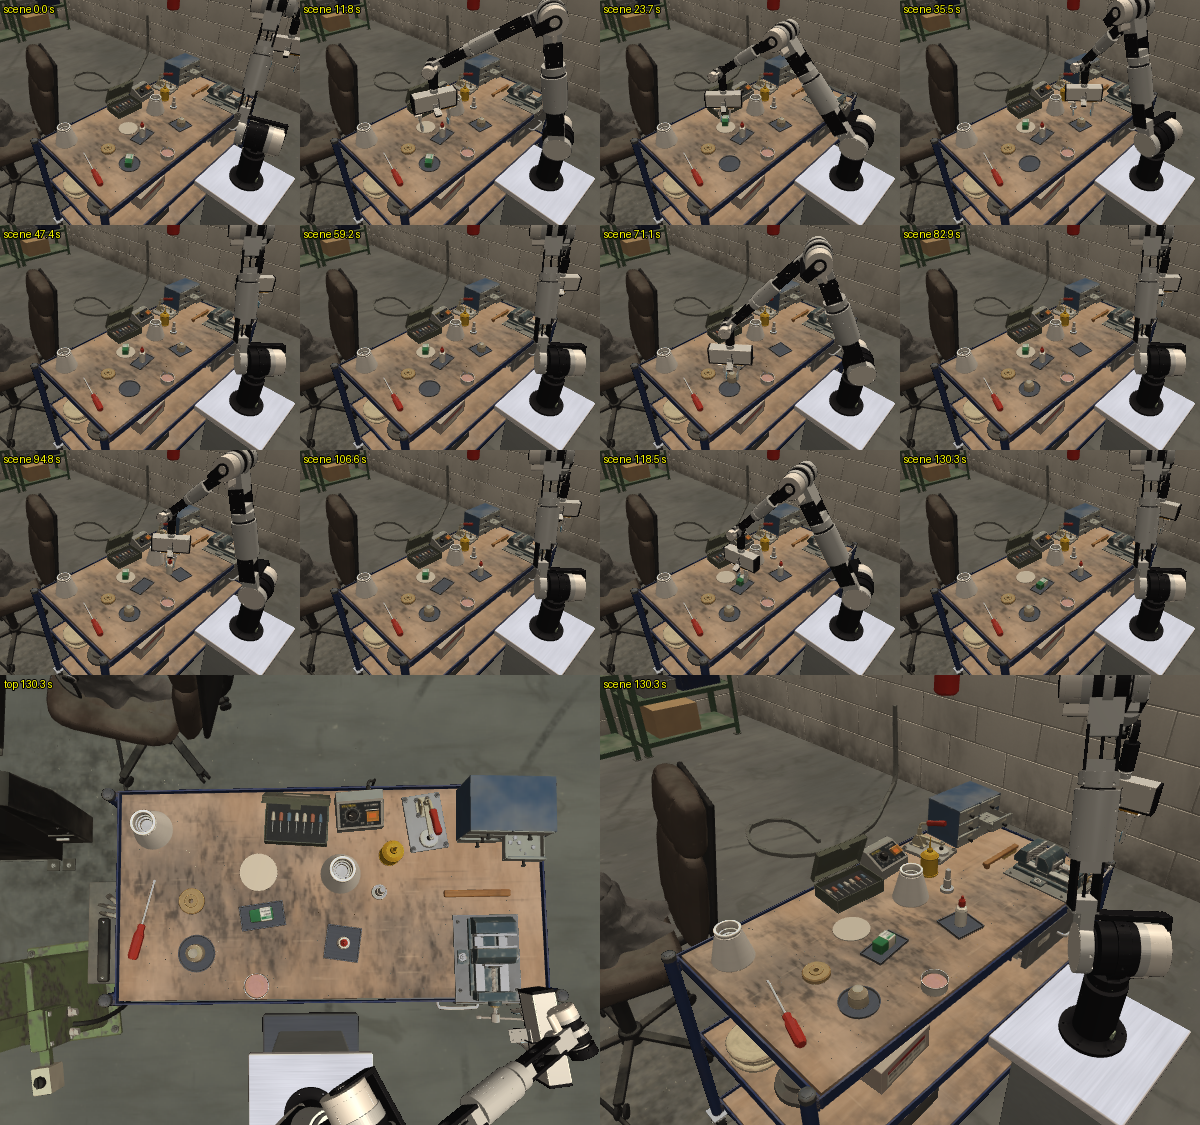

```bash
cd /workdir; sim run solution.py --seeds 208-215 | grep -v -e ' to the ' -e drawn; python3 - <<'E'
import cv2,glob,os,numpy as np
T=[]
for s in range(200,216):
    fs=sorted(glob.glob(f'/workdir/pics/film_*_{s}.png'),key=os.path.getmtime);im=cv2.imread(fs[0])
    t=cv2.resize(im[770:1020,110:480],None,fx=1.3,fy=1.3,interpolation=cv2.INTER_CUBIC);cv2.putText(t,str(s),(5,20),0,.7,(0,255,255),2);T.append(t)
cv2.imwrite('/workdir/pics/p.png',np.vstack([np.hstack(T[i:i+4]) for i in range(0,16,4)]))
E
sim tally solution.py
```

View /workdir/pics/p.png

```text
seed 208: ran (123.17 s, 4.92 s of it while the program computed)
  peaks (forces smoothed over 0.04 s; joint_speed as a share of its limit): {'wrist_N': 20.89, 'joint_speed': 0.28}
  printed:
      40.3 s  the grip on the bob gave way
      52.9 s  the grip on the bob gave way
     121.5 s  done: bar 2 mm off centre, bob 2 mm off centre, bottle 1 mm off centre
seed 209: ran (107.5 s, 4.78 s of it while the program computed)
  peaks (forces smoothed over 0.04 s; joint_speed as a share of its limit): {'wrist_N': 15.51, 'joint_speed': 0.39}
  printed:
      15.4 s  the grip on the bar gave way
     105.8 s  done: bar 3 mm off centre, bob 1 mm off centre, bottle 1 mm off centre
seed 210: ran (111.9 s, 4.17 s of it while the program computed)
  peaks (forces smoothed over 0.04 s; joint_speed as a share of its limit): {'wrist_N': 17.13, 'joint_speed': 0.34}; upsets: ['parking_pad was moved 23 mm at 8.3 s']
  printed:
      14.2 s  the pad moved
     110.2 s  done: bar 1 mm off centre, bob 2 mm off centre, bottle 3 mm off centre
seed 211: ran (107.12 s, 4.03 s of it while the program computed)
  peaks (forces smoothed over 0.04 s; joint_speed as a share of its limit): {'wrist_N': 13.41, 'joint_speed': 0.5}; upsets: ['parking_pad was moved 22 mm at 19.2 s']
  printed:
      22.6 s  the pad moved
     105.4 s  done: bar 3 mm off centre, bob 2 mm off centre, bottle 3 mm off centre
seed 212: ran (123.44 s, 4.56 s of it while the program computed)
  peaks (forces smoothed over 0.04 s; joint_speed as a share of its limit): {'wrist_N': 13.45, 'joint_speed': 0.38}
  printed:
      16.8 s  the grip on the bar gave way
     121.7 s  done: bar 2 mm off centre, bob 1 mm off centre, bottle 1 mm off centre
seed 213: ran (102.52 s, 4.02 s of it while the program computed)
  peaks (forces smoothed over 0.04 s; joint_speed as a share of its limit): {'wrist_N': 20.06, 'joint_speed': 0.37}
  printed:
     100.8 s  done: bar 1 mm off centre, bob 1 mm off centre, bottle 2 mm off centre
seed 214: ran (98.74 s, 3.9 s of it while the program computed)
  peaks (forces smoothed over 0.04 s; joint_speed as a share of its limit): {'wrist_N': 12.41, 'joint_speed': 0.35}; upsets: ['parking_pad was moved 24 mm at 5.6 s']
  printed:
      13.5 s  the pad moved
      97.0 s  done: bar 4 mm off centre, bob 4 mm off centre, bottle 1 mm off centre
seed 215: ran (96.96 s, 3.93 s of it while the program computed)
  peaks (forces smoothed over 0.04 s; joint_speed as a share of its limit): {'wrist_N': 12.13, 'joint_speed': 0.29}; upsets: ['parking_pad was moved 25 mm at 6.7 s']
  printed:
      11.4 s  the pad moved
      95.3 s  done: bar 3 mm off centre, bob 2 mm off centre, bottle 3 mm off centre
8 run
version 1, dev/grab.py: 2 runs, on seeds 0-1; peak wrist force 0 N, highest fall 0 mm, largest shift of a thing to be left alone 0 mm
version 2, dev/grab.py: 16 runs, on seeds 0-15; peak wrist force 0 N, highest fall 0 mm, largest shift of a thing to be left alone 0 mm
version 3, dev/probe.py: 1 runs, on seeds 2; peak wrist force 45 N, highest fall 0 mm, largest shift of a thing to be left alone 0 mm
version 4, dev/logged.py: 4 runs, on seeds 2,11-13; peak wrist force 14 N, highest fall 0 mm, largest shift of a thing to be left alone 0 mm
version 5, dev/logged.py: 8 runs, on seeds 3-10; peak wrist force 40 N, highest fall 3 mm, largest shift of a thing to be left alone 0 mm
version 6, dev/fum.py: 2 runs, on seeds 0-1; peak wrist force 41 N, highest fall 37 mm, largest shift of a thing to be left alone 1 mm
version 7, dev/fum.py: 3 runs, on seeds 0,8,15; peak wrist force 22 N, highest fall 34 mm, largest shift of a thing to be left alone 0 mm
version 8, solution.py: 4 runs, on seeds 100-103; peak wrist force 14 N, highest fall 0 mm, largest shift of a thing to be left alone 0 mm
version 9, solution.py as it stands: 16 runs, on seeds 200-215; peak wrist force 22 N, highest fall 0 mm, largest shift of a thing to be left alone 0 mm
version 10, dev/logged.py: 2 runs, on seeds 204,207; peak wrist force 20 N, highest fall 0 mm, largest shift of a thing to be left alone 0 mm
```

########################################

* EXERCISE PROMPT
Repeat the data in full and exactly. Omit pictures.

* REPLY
```bash
cd /workdir; sim run solution.py --seeds 208-215 | grep -v -e ' to the ' -e drawn; python3 - <<'E'
import cv2,glob,os,numpy as np
T=[]
for s in range(200,216):
    fs=sorted(glob.glob(f'/workdir/pics/film_*_{s}.png'),key=os.path.getmtime);im=cv2.imread(fs[0])
    t=cv2.resize(im[770:1020,110:480],None,fx=1.3,fy=1.3,interpolation=cv2.INTER_CUBIC);cv2.putText(t,str(s),(5,20),0,.7,(0,255,255),2);T.append(t)
cv2.imwrite('/workdir/pics/p.png',np.vstack([np.hstack(T[i:i+4]) for i in range(0,16,4)]))
E
sim tally solution.py
```

View /workdir/pics/p.png

```text
seed 208: ran (123.17 s, 4.92 s of it while the program computed)
  peaks (forces smoothed over 0.04 s; joint_speed as a share of its limit): {'wrist_N': 20.89, 'joint_speed': 0.28}
  printed:
      40.3 s  the grip on the bob gave way
      52.9 s  the grip on the bob gave way
     121.5 s  done: bar 2 mm off centre, bob 2 mm off centre, bottle 1 mm off centre
seed 209: ran (107.5 s, 4.78 s of it while the program computed)
  peaks (forces smoothed over 0.04 s; joint_speed as a share of its limit): {'wrist_N': 15.51, 'joint_speed': 0.39}
  printed:
      15.4 s  the grip on the bar gave way
     105.8 s  done: bar 3 mm off centre, bob 1 mm off centre, bottle 1 mm off centre
seed 210: ran (111.9 s, 4.17 s of it while the program computed)
  peaks (forces smoothed over 0.04 s; joint_speed as a share of its limit): {'wrist_N': 17.13, 'joint_speed': 0.34}; upsets: ['parking_pad was moved 23 mm at 8.3 s']
  printed:
      14.2 s  the pad moved
     110.2 s  done: bar 1 mm off centre, bob 2 mm off centre, bottle 3 mm off centre
seed 211: ran (107.12 s, 4.03 s of it while the program computed)
  peaks (forces smoothed over 0.04 s; joint_speed as a share of its limit): {'wrist_N': 13.41, 'joint_speed': 0.5}; upsets: ['parking_pad was moved 22 mm at 19.2 s']
  printed:
      22.6 s  the pad moved
     105.4 s  done: bar 3 mm off centre, bob 2 mm off centre, bottle 3 mm off centre
seed 212: ran (123.44 s, 4.56 s of it while the program computed)
  peaks (forces smoothed over 0.04 s; joint_speed as a share of its limit): {'wrist_N': 13.45, 'joint_speed': 0.38}
  printed:
      16.8 s  the grip on the bar gave way
     121.7 s  done: bar 2 mm off centre, bob 1 mm off centre, bottle 1 mm off centre
seed 213: ran (102.52 s, 4.02 s of it while the program computed)
  peaks (forces smoothed over 0.04 s; joint_speed as a share of its limit): {'wrist_N': 20.06, 'joint_speed': 0.37}
  printed:
     100.8 s  done: bar 1 mm off centre, bob 1 mm off centre, bottle 2 mm off centre
seed 214: ran (98.74 s, 3.9 s of it while the program computed)
  peaks (forces smoothed over 0.04 s; joint_speed as a share of its limit): {'wrist_N': 12.41, 'joint_speed': 0.35}; upsets: ['parking_pad was moved 24 mm at 5.6 s']
  printed:
      13.5 s  the pad moved
      97.0 s  done: bar 4 mm off centre, bob 4 mm off centre, bottle 1 mm off centre
seed 215: ran (96.96 s, 3.93 s of it while the program computed)
  peaks (forces smoothed over 0.04 s; joint_speed as a share of its limit): {'wrist_N': 12.13, 'joint_speed': 0.29}; upsets: ['parking_pad was moved 25 mm at 6.7 s']
  printed:
      11.4 s  the pad moved
      95.3 s  done: bar 3 mm off centre, bob 2 mm off centre, bottle 3 mm off centre
8 run
version 1, dev/grab.py: 2 runs, on seeds 0-1; peak wrist force 0 N, highest fall 0 mm, largest shift of a thing to be left alone 0 mm
version 2, dev/grab.py: 16 runs, on seeds 0-15; peak wrist force 0 N, highest fall 0 mm, largest shift of a thing to be left alone 0 mm
version 3, dev/probe.py: 1 runs, on seeds 2; peak wrist force 45 N, highest fall 0 mm, largest shift of a thing to be left alone 0 mm
version 4, dev/logged.py: 4 runs, on seeds 2,11-13; peak wrist force 14 N, highest fall 0 mm, largest shift of a thing to be left alone 0 mm
version 5, dev/logged.py: 8 runs, on seeds 3-10; peak wrist force 40 N, highest fall 3 mm, largest shift of a thing to be left alone 0 mm
version 6, dev/fum.py: 2 runs, on seeds 0-1; peak wrist force 41 N, highest fall 37 mm, largest shift of a thing to be left alone 1 mm
version 7, dev/fum.py: 3 runs, on seeds 0,8,15; peak wrist force 22 N, highest fall 34 mm, largest shift of a thing to be left alone 0 mm
version 8, solution.py: 4 runs, on seeds 100-103; peak wrist force 14 N, highest fall 0 mm, largest shift of a thing to be left alone 0 mm
version 9, solution.py as it stands: 16 runs, on seeds 200-215; peak wrist force 22 N, highest fall 0 mm, largest shift of a thing to be left alone 0 mm
version 10, dev/logged.py: 2 runs, on seeds 204,207; peak wrist force 20 N, highest fall 0 mm, largest shift of a thing to be left alone 0 mm
```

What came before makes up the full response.